Huh? I must be misunderstanding your claim. What would you call
http://localhost:4664/search?q=foo
?
This is how Google Desktop "transparently to the client, executes locally."

That is not local to the client. With Jini, a service is accessed by retrieving a proxy from a lookup service. This proxy provides the interface for the service. The implementation of the functionality provided by the service may be running elsewhere on the network or it may be contained within the proxy itself (or some combination thereof).

Your example is a remote call that happens to execute on the same machine, but not in the same process, as the client. This introduces additional latency that is unacceptable in some problem domains.

Jini service implementations can be modified without impact to the users of those services as various NFRs are addressed. REST implementations do not allow this level of optimization to take place transparently to the client.

> My more general point is that Jini and Jini-like technologies are
> unique in their ability to address the most computationally and data
> intensive problem domains, while still providing the benefits of SOA.
> The customers I mentioned in my original email in this thread were
> hitting the wall in terms of what their existing application servers
> and message buses could handle. They were simply unable to scale
> further without a new software architecture.

I'm not sure why you and Gregg seem to be trying to paint REST and Jini as competitive alternatives.

I don't see any competition. There are things that REST simply can't do. ;-)

First, Jini is a technology and REST is an architectural style.

This is not entirely accurate. Jini is a particular implementation of a more general architectural style. The concepts underlying Jini, including the appropriate way to address Deutsch's Eight Fallacies of Distributed Computing, constitute a full architectural style. One full featured variant of this style, as you note below, is Space Based Architecture.

Thus the proper analysis is to determine in what ways Jini/ JavaSpaces adheres to REST principles and it what ways it deviates from them.
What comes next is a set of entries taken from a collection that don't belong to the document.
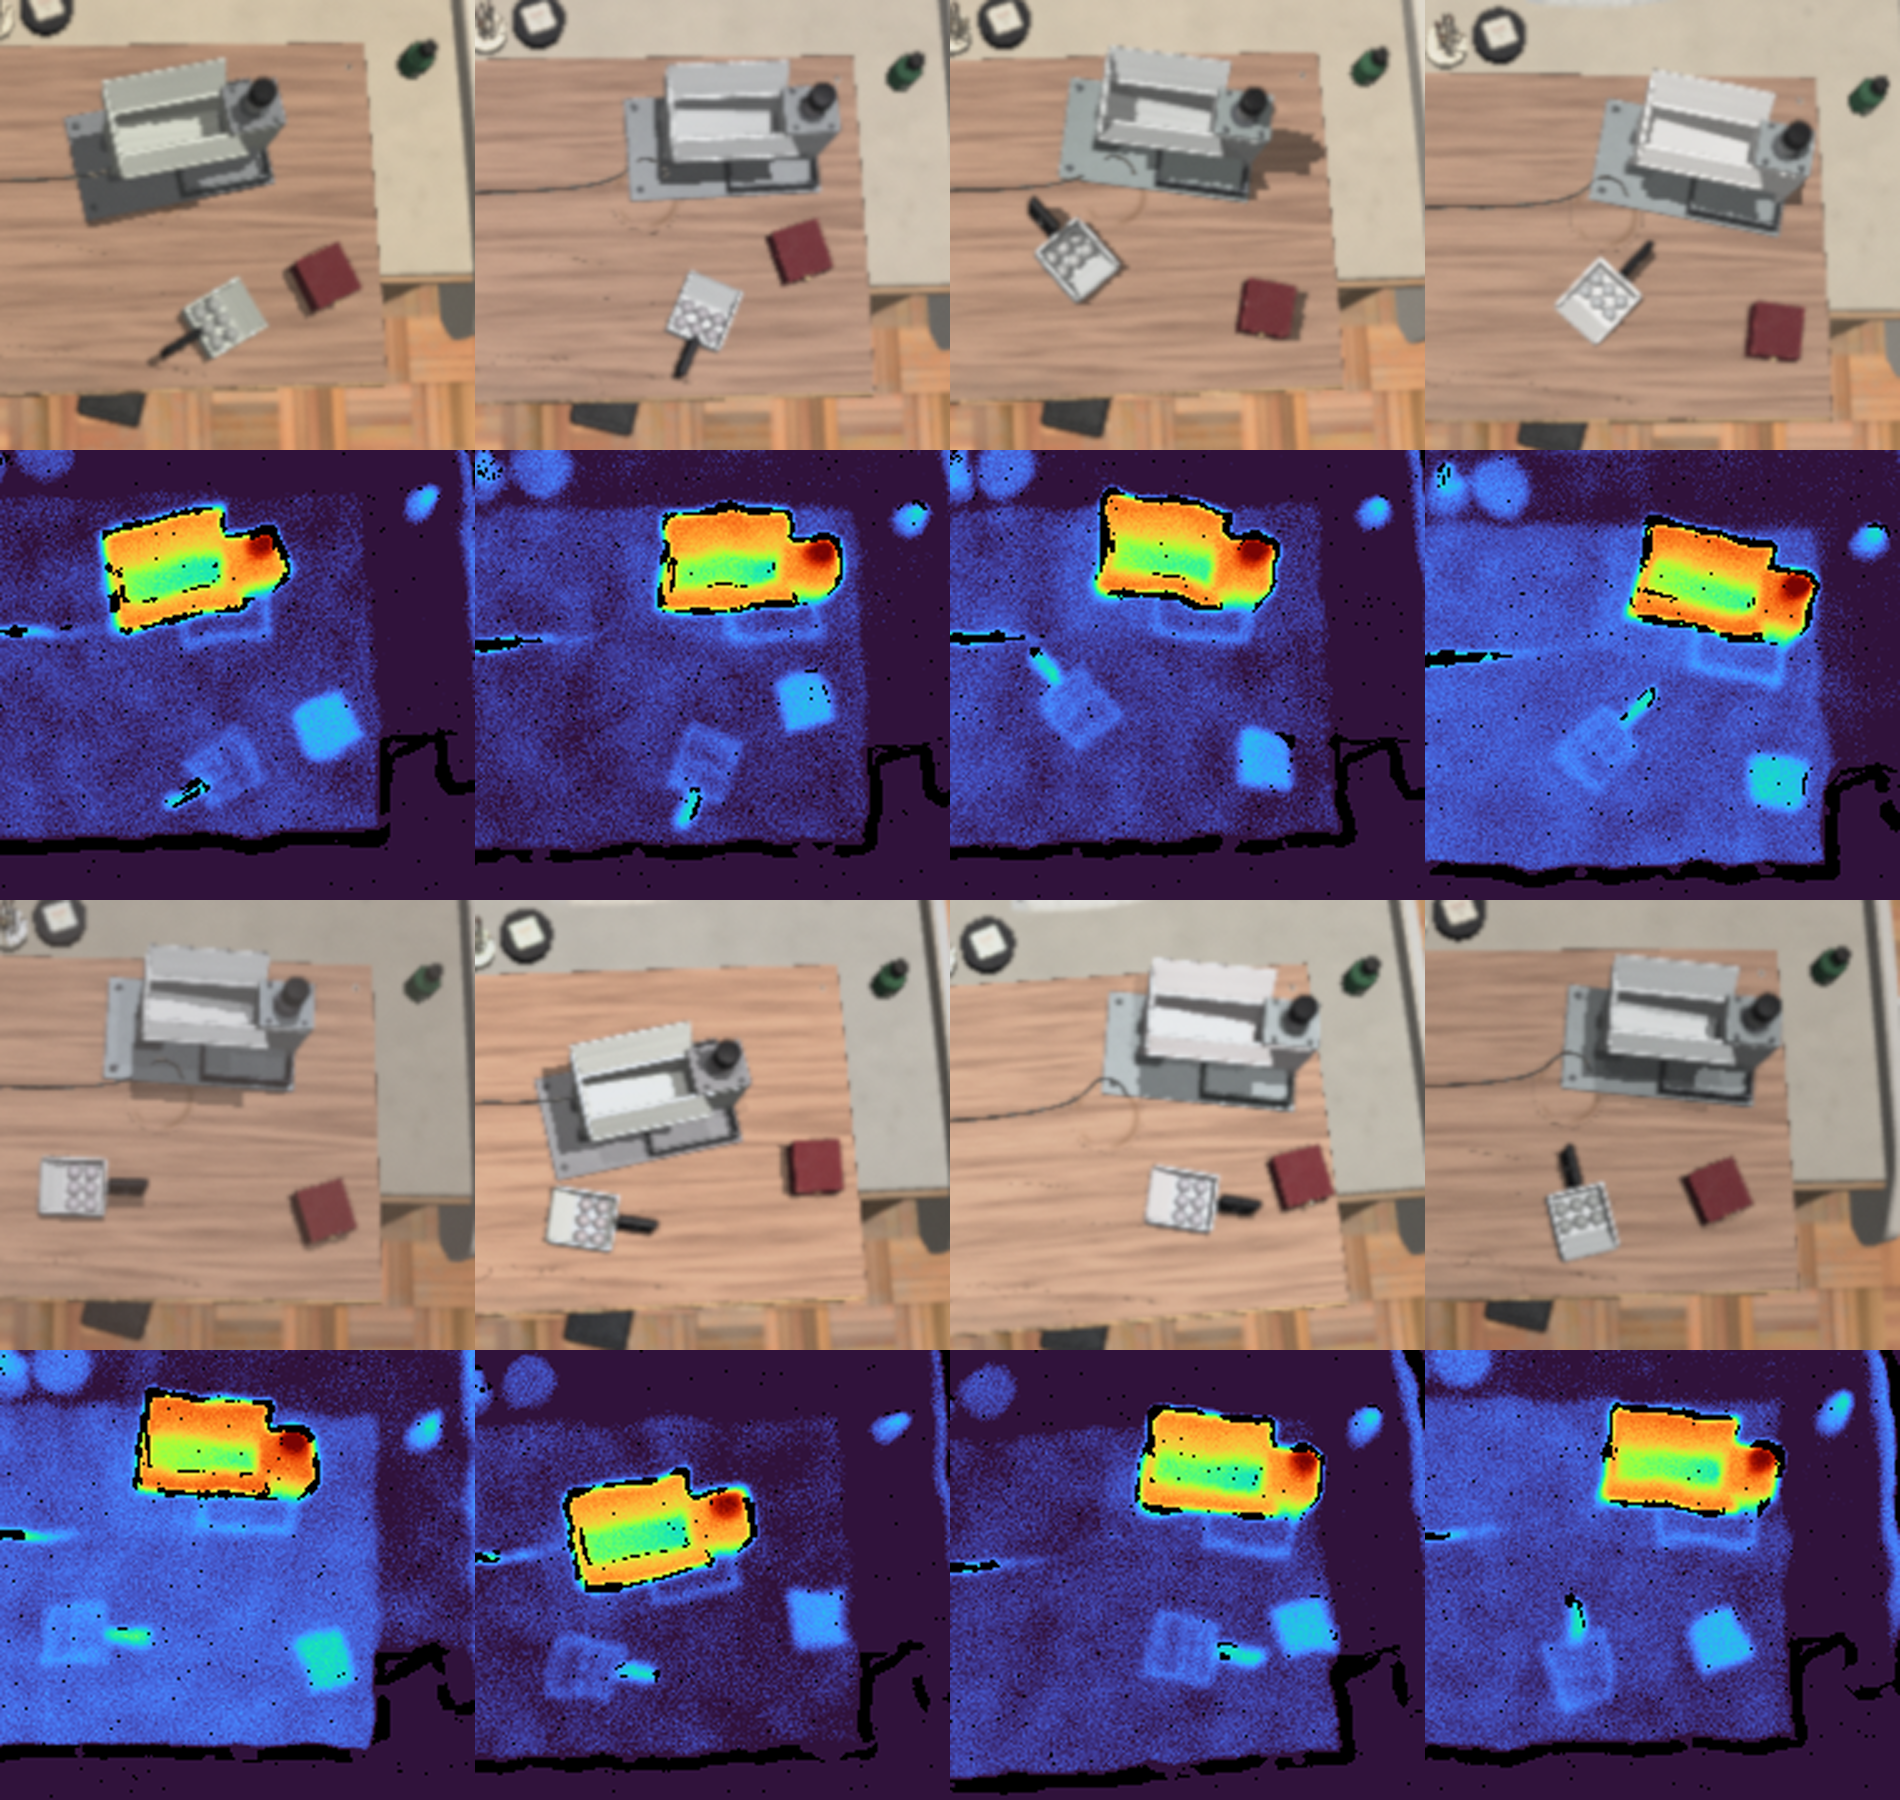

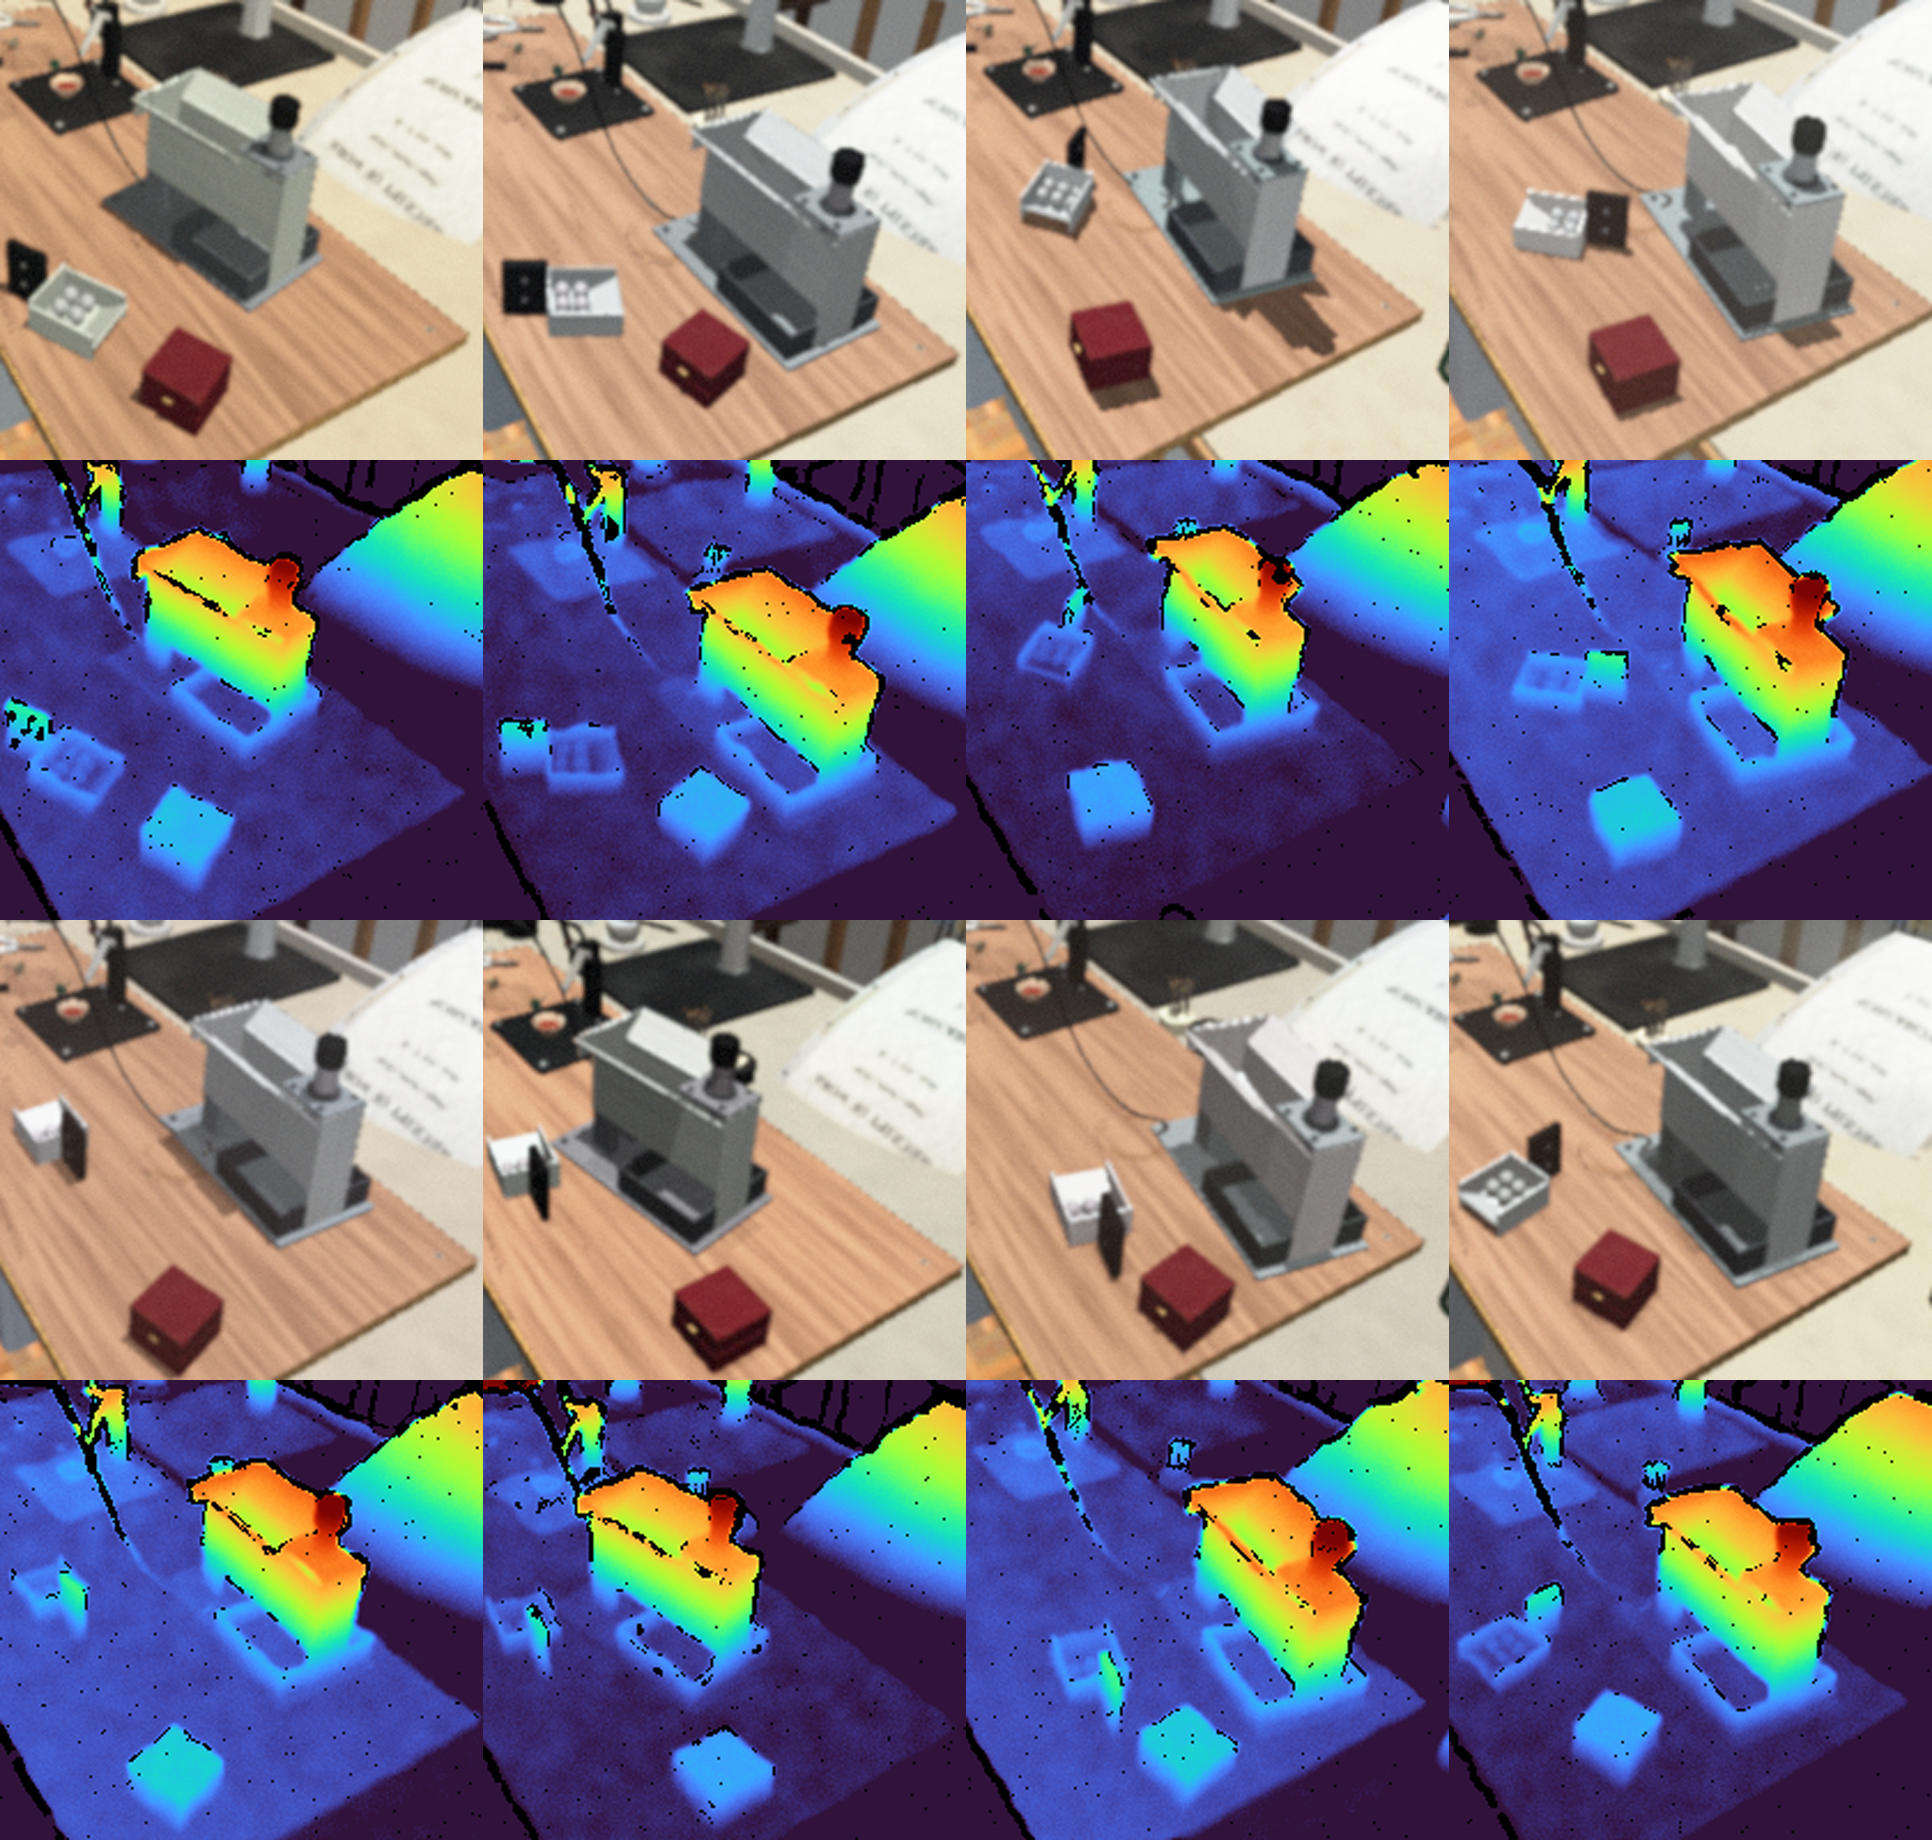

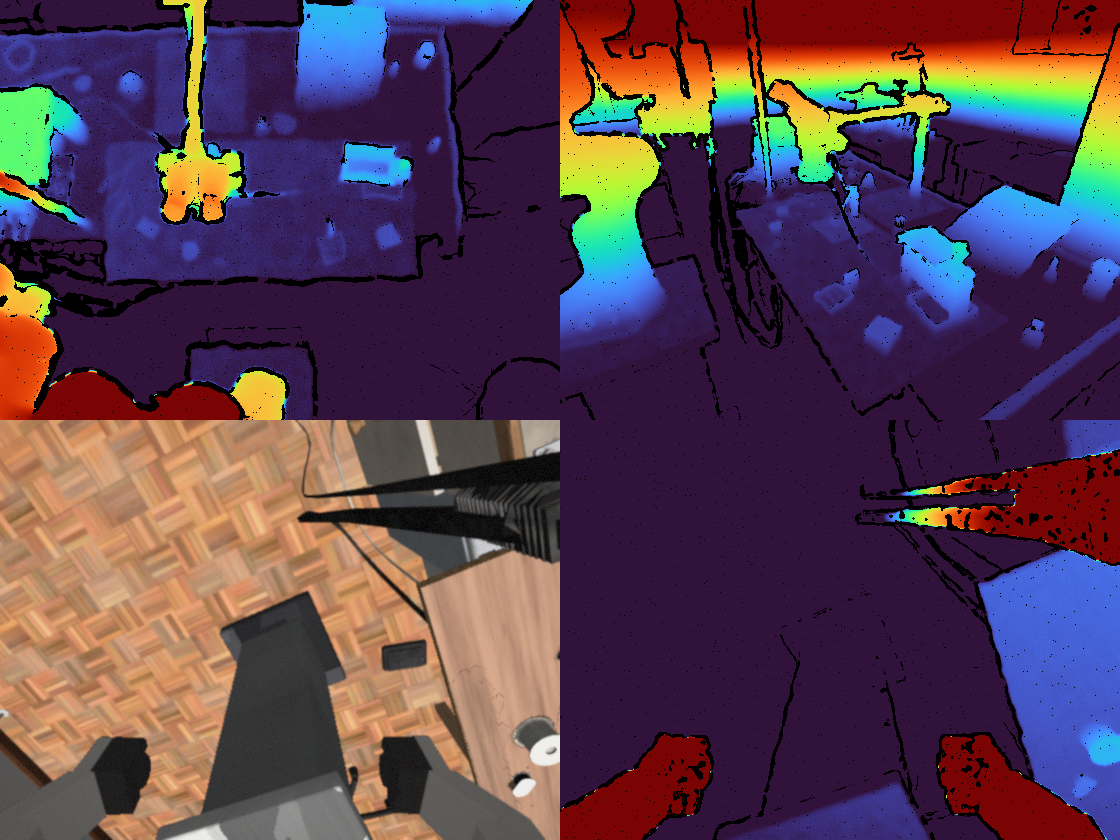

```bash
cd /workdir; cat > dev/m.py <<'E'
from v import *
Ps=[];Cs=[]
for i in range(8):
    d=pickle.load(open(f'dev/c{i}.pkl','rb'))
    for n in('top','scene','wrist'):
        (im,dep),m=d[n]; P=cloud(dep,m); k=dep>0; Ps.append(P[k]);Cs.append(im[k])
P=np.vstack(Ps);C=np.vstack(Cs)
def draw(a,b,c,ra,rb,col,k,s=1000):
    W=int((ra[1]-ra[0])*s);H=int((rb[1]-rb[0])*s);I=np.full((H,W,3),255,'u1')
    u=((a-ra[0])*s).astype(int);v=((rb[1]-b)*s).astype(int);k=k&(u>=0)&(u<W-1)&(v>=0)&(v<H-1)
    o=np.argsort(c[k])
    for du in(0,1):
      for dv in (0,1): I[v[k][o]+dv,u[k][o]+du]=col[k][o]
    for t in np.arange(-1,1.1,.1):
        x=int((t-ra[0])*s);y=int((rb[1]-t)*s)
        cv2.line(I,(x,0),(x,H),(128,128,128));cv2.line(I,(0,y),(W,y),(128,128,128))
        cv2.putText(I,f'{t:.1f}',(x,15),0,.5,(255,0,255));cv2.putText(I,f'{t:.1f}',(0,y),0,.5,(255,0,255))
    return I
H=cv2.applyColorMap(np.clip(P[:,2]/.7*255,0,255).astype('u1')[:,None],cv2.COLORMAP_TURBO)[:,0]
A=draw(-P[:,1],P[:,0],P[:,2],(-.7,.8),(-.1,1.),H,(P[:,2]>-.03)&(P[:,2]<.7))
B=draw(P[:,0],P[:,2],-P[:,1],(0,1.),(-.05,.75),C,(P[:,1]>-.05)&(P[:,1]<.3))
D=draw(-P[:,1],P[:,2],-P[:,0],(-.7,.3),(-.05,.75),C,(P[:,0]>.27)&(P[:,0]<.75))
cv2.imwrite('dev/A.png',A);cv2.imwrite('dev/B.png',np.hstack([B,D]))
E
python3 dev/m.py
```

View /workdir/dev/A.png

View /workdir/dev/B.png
If you want to compare architectural style to architectural style, you'd have to compare the Space-based architectural style (of which Jini/JavaSpaces in a technology instance) to the REST architectural style (of which the WWW is a technology instance).

SBA uses the equivalent of clustered JavaSpaces to provide a shared distributed memory and Jini services to co-locate business logic, messaging, and data into cohesive modules that run in the same process space. These modules become the unit of scalability; if a particular business use case needs greater throughput, more instances of that module are instantiated.

        That leads me to question your next statement:

Second, (IMO) the two styles are pretty compatible, eg one can accommodate the other.

I disagree. It is certainly possible to implement a system under an SBA using a RESTful style of interaction with services. It does not appear to be possible to do the reverse. The requirement to use a separate HTTP server to invoke services in a REST architecture prohibits some types of solutions, such as the one I described above.

But don't take my word for it, see the circa 2003 compare/contrast of the two styles (captured by Mark Baker) for yourselves: http://www.markbaker.ca/blog/2003/12/23/the-resttuple-space-meme-makes-the-rounds/ .

I followed the link to http://www.fridgebuzz.com/2003/12/restful-tuplespaces.html and Ms. Williams seems to support my view. While it is possible to invoke a JavaSpace-like API from a RESTful interface, it is by no means straightforward. In fact, some of the contortions start looking like "stupid REST tricks" (with apologies to David Letterman), even before the introduction of concepts like notifications.

Note also that these significant issues arise even without attempting to address the capabilities of a full SBA.

I see REST and "spaces" as somewhat orthogonal. As others have pointed out, REST focuses on the "interface" aspect, while "space based" architectures focus on the "provider" aspect, ie issues concerning how to distribute a "space" for reliability and scalability.

Actually, SBA uses the space as a means to several ends, not as an end in itself. The essence of SBA is to co-locate business logic, messaging, and data into cohesive, scalable units. A distributed space is a straightforward means of achieving these goals, hence the inclusion of "space" in the name of the architecture.

REST accomodates a wide variety of "space-based" architectural styles via its open-ended "cache" constraint.

How would this address the issues I raised above? Further, how would you model notifications in a REST implementation?

IMO. REST will evolve by ADDING constraints that make it more space- based. Certainly, a RESTful Semantic Web architectural style would be a step in that direction. The major issue, as always, is what kind of information "entity" the "space" exposes: evolving from tuples, to Java objects, to hypermedia, to RDF???


Space Based Architecture is much richer than just the entities available via the space. As I noted upthread, once people find out that SBA can address the NFRs of performance, scalability, and resiliency in both extreme and less demanding environments, they see no reason not to use it to achieve the benefits of standardization across their application suite.

Regards,

Patrick

----
[EMAIL PROTECTED]
S P Engineering, Inc.
Large scale, mission-critical, distributed OO systems design and implementation.